COMPETENCE and Integrity COUNT: My response to today’s “Hillary” edition of Democracy Now 
By Carolyn Bennett

Tribal vision manifestly limited to superficialities of gender, party, hue, presumption and personality—enables what it claims to abhor: the status quo, simplemindedness, tyranny of oneness, regression.  

It is unfair, undemocratic and disingenuous to reduce qualification for the office of head of state to tribalism: gender, race, singular political party. In today’s discussion the Democracy Now program should not have excluded other candidates and potential candidates and political parties contending for the 2016 US presidency. Every election year, web pages are full of many different people contending for public office but who are silenced by mass media. This is undemocratic, on its face. No wonder the oblivious US public cannot see through the fog or beyond limited vision.  

 
W
hat about the Green Party, the Justice Party, the Socialist parties and their contenders?

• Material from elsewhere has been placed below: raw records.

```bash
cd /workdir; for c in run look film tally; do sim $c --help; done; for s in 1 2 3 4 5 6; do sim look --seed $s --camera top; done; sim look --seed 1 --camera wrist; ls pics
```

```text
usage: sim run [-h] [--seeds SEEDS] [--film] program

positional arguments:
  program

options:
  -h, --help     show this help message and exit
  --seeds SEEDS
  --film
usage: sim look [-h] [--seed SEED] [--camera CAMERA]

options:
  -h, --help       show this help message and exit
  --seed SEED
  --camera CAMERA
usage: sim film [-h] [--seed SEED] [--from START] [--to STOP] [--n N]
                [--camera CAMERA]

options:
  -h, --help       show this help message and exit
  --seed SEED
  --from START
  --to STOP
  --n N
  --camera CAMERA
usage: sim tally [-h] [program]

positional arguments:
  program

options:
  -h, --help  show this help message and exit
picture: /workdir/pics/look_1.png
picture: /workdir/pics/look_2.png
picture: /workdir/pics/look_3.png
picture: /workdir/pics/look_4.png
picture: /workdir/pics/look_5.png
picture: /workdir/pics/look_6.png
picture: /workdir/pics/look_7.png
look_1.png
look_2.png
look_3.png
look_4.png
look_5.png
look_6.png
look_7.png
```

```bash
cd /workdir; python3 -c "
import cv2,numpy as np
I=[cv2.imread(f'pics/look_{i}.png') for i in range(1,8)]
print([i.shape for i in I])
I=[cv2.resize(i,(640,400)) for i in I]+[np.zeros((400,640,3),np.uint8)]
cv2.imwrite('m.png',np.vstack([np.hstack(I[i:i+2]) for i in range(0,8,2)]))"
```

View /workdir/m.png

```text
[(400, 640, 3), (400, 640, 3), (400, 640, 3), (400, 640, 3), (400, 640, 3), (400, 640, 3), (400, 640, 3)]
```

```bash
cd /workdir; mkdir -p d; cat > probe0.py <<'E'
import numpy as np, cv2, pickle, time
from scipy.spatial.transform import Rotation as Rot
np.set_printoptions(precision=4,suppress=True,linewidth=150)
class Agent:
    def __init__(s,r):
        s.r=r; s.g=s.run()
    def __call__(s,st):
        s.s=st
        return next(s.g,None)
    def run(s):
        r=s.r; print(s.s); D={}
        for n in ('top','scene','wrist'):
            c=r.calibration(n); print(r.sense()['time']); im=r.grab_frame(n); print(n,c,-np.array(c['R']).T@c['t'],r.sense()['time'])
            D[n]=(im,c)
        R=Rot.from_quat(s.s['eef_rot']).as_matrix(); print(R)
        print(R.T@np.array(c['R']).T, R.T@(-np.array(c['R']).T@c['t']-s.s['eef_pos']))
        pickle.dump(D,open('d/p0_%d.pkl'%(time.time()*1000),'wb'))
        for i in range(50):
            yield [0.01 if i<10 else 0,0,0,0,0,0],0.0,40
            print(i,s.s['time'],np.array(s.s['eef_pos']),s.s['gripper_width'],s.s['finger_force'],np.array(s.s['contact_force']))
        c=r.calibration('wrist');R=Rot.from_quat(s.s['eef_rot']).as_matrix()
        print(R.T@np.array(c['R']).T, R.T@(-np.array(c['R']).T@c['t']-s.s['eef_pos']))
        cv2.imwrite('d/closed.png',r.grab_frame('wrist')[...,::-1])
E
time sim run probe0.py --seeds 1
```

Under the heading “Presidency 2016,” the organization Politics1, a non-partisan public service aimed at promoting fully informed decision-making by the American electorate, writes: “President [Barack] Obama is barred by constitutional term limits from seeking re-election in 2016.” And toward that election year, there is…

A large crowd of candidates likely competing for the Democratic and Republican nominations; plus LOTS of likely third party and independent P2016 hopefuls. 

So, if a person is running, or thinking of running—regardless of party, ballot status, or chances of winning”—Politics1 will list them: Incumbent party first followed by the main opposition party then third party candidates and finally independent and write-in hopefuls. http://www.politics1.com/p2016.htm

The site is worth looking into because, but not only because Hillary Clinton (P2016) is a mistake on every substantive level. She is unfit for purpose. 
  • She is carelessly under-educated and ill-informed on domestic affairs. 
  • She is carelessly reckless, arrogant and belligerent in international affairs. 
  • She’s a war monger, a creator of international incidents and needless death, an incompetent, and a cynical opportunist. 

  • Further, she is definitely neither “feminist” nor Eleanor Roosevelt, ER having given the world the Universal Declaration of Human Rights, HRC having been associated with assassination and engaged in gross global violations of human rights.
Incompetence and lack of integrity constitute weakness, a dangerous weakness, as was with the current US president, together or separately they negate any possibility of able and courageous leadership and, as character traits, they weaken the country as a whole, domestically and internationally.  
 
Though I understand the news peg taken from Clinton’s silly, almost-childish video over the weekend, Democracy Now’s limiting today’s program to Hillary-centering discussants and excluding NON-Dem-Repub contenders disserves the U.S. public. I am a supporter of Democracy Now but the narrow angle taken today is insulting to adult human intelligence.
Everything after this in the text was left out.